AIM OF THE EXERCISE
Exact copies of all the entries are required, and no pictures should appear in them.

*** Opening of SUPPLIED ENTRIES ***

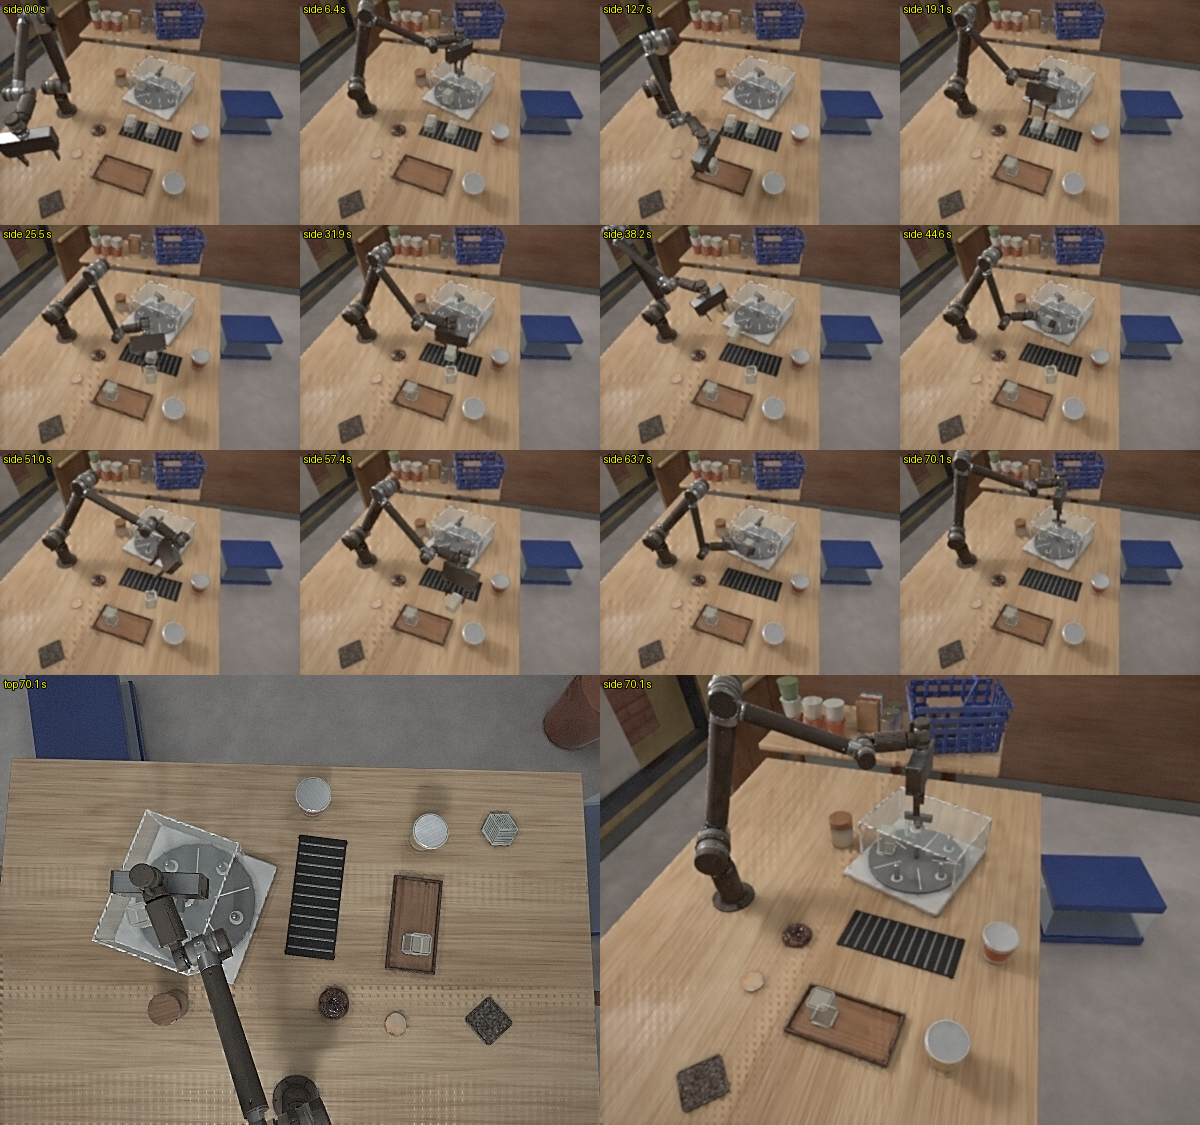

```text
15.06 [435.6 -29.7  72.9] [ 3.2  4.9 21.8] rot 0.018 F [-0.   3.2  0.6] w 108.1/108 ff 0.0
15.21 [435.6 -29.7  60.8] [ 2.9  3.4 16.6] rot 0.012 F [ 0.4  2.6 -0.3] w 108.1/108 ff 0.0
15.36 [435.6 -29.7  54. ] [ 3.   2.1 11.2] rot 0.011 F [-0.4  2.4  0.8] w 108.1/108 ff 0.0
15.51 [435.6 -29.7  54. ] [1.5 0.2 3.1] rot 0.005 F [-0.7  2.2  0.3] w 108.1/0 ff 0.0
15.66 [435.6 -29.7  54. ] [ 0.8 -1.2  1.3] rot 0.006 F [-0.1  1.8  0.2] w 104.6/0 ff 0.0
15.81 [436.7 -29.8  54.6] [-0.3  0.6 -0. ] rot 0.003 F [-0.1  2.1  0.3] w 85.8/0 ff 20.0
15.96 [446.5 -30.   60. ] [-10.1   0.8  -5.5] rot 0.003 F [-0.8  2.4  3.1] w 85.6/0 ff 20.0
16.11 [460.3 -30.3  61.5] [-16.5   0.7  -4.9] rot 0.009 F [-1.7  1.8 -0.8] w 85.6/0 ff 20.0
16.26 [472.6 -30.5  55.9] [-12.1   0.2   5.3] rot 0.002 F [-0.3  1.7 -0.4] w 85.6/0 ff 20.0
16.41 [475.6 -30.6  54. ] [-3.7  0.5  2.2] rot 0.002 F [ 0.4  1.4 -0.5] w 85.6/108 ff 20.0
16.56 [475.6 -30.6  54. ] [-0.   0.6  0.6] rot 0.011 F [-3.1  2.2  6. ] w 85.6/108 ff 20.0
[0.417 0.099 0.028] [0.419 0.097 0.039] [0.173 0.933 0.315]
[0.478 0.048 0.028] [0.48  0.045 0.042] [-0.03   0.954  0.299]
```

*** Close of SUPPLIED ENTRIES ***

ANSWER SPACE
```text
15.06 [435.6 -29.7  72.9] [ 3.2  4.9 21.8] rot 0.018 F [-0.   3.2  0.6] w 108.1/108 ff 0.0
15.21 [435.6 -29.7  60.8] [ 2.9  3.4 16.6] rot 0.012 F [ 0.4  2.6 -0.3] w 108.1/108 ff 0.0
15.36 [435.6 -29.7  54. ] [ 3.   2.1 11.2] rot 0.011 F [-0.4  2.4  0.8] w 108.1/108 ff 0.0
15.51 [435.6 -29.7  54. ] [1.5 0.2 3.1] rot 0.005 F [-0.7  2.2  0.3] w 108.1/0 ff 0.0
15.66 [435.6 -29.7  54. ] [ 0.8 -1.2  1.3] rot 0.006 F [-0.1  1.8  0.2] w 104.6/0 ff 0.0
15.81 [436.7 -29.8  54.6] [-0.3  0.6 -0. ] rot 0.003 F [-0.1  2.1  0.3] w 85.8/0 ff 20.0
15.96 [446.5 -30.   60. ] [-10.1   0.8  -5.5] rot 0.003 F [-0.8  2.4  3.1] w 85.6/0 ff 20.0
16.11 [460.3 -30.3  61.5] [-16.5   0.7  -4.9] rot 0.009 F [-1.7  1.8 -0.8] w 85.6/0 ff 20.0
16.26 [472.6 -30.5  55.9] [-12.1   0.2   5.3] rot 0.002 F [-0.3  1.7 -0.4] w 85.6/0 ff 20.0
16.41 [475.6 -30.6  54. ] [-3.7  0.5  2.2] rot 0.002 F [ 0.4  1.4 -0.5] w 85.6/108 ff 20.0
16.56 [475.6 -30.6  54. ] [-0.   0.6  0.6] rot 0.011 F [-3.1  2.2  6. ] w 85.6/108 ff 20.0
[0.417 0.099 0.028] [0.419 0.097 0.039] [0.173 0.933 0.315]
[0.478 0.048 0.028] [0.48  0.045 0.042] [-0.03   0.954  0.299]
```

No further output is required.